It was the best of times, it was the worst of times…

By the late 90s, the culture that had built around the acid house boom had begun disappearing up its own nose in earnest, and superstar DJ culture had become truly gruesome to behold. Of course great music was still being made, and UK garage flew the flag high for proper innovative party music, but elsewhere the mainstream was dominated by the creative vacuums of prog house, trance and big beat and the scene was dominated by egos, helicopters, coke and pomposity. Something had to give.

When it did, it was gross and spectacular; it’s all documented in the brilliant Superstar DJs Here We Go! by Dom Phillips – a book that should be on the national curriculum – and looking back it seems obvious how necessary electroclash was. Just as punk had provided a cheap, transgressive, exciting and accessible route to the heart of rock’n’roll as an antidote to a rock establishment that had become remote from its roots and its constituency, so electroclash gave the finger to the established values and egos of time and burst in a riotous flash of colour and polysexual sauciness into the middle of the dance scene.

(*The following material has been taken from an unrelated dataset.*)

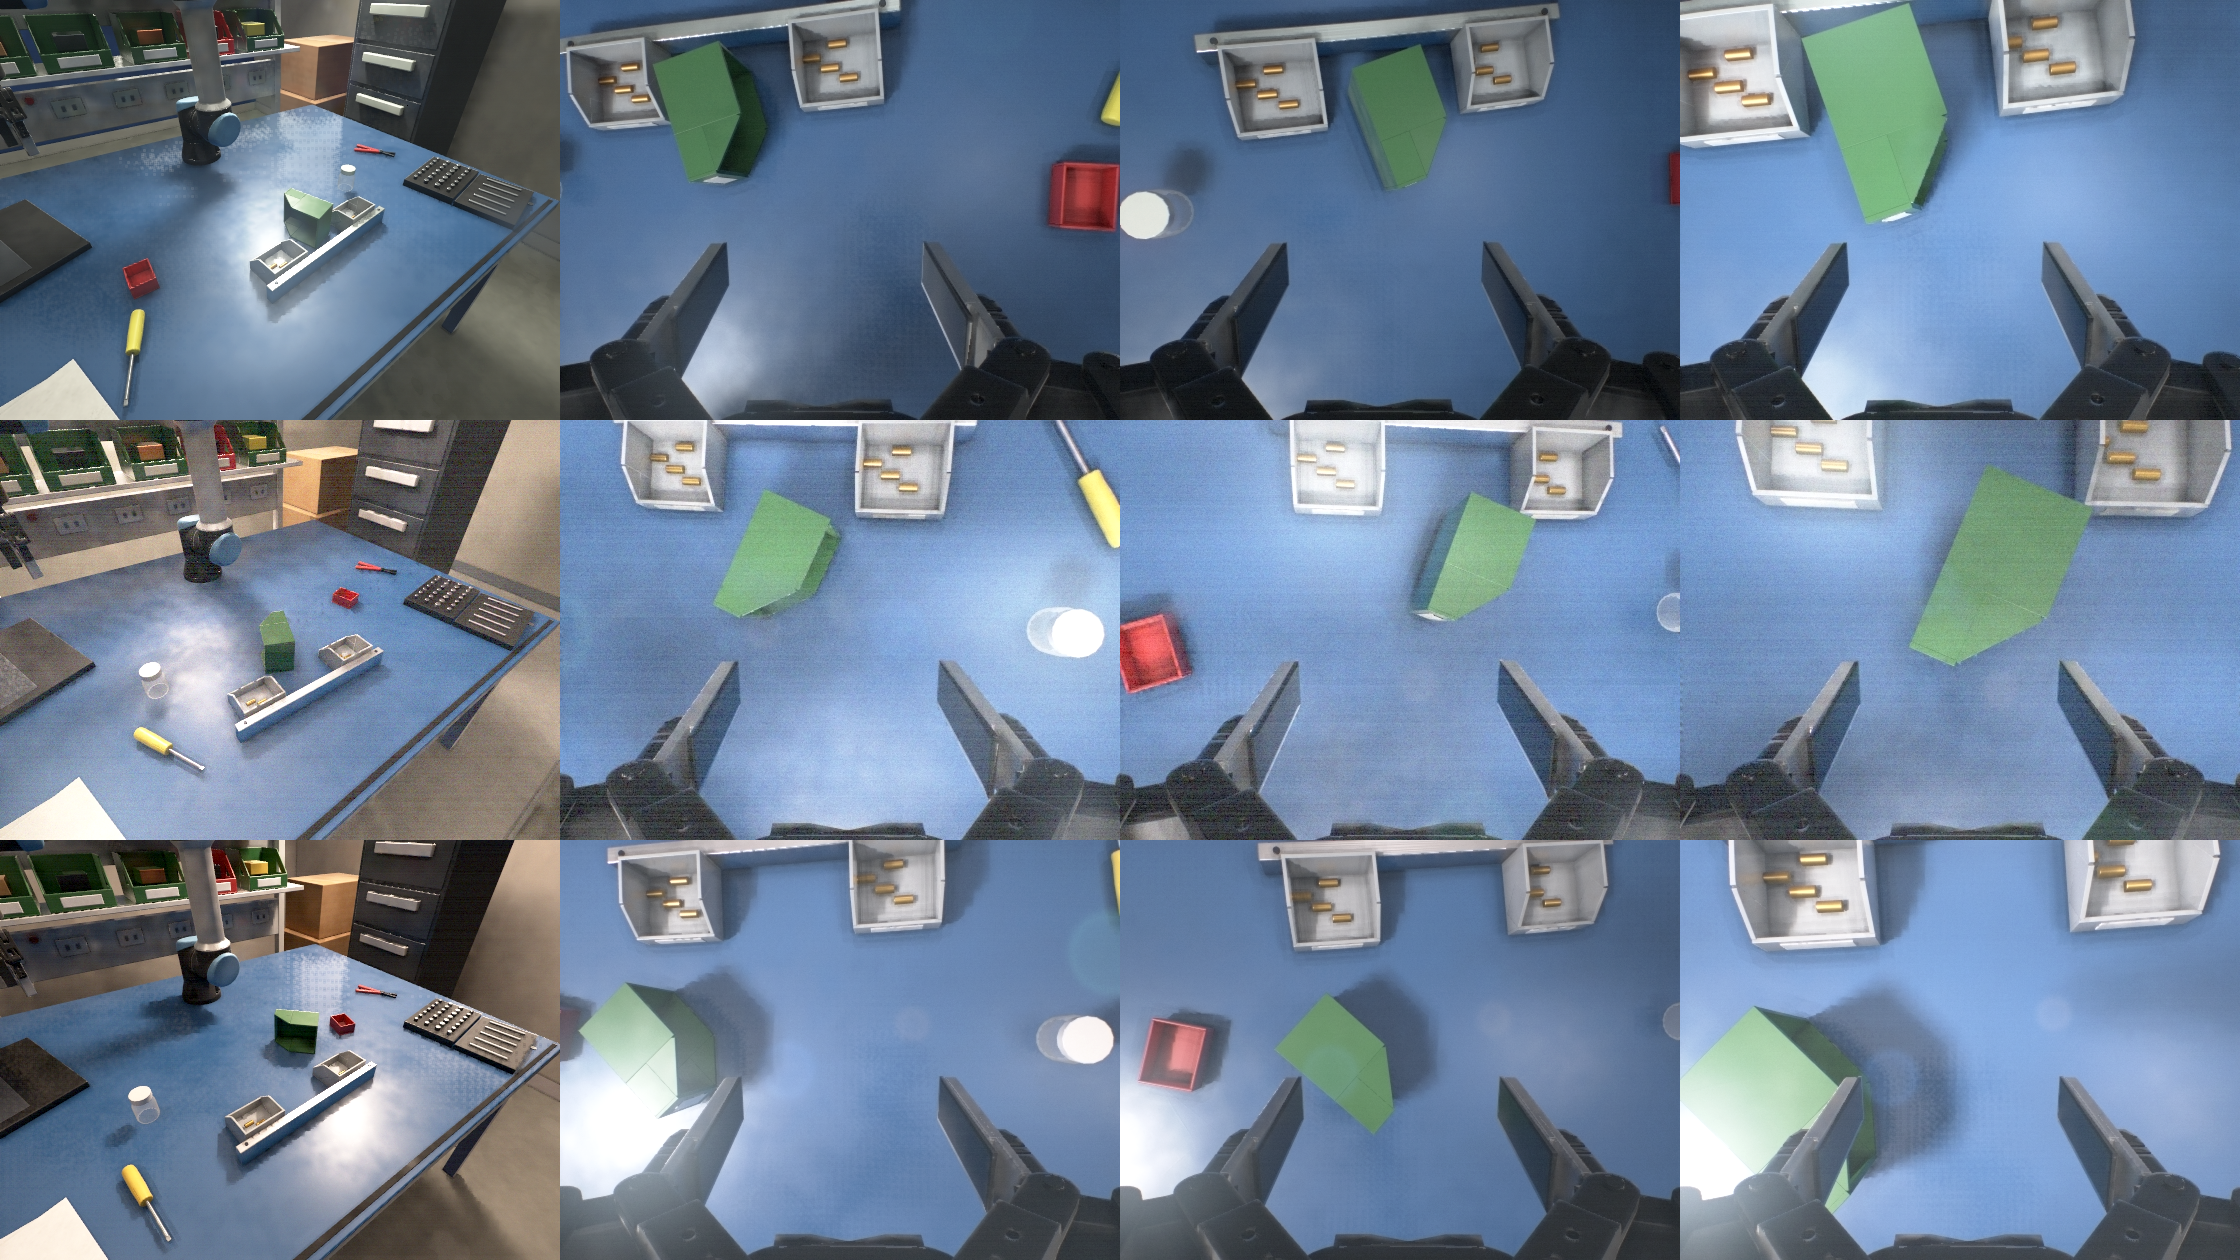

It was firstly a slap in the face with a dayglo kipper to the complacent, and then later the perfect soundtrack to the decline and fall of the Roman empire as that it became clear just how erroneous that complacency really was. It was the sound of the barbarians at the gates, a gloriously queer (in all senses) cavalcade of punks young and old, ravers, fashion folk, DiY kids and nutters, none of whom gave a two thirds of a tinker’s toss what about Judge Jules or Danny Rampling. At its worst it was pretty shoddy, a bunch of 80s retreads with zero production values for people to ponce about showing off their silly outfits – though even that shoddiness was part of the provocation of the whole thing – but at best the energy was incredible, the anything-goes DJ sets a blessed relief from genre-specific plod, and the parties welcoming to anyone as long as you were willing to get righteously trashed and make a display of yourself.

While not exactly deep into the scene, I reaped the benefits at the time: I was DJing regularly at Sean McLuskey’s Sonic Mook Experiment and Disastronaut’s Slack Sabbath nights, which attracted a diverse and frequently electroclash-y crowd – and the sense that you could play raw punky noise, shameless pop and weird techno together was hugely liberating and on a good night unbelievably fun. Getting people flinging each other round a dancefloor and copping off in a corner to Soft Cell immediately followed by LFO then Atari Teenage Riot is definitely one of life’s great pleasures. But the best party by far that I experienced was Nag Nag Nag, a place where you could see Boy George falling over on the dancefloor, next to a bunch of 17 year olds from Hastings who’d made all their own outfits and made a religious pilgrimate to the club, next to a brace of supermodels. It was ridiculous, raucous and very refreshing.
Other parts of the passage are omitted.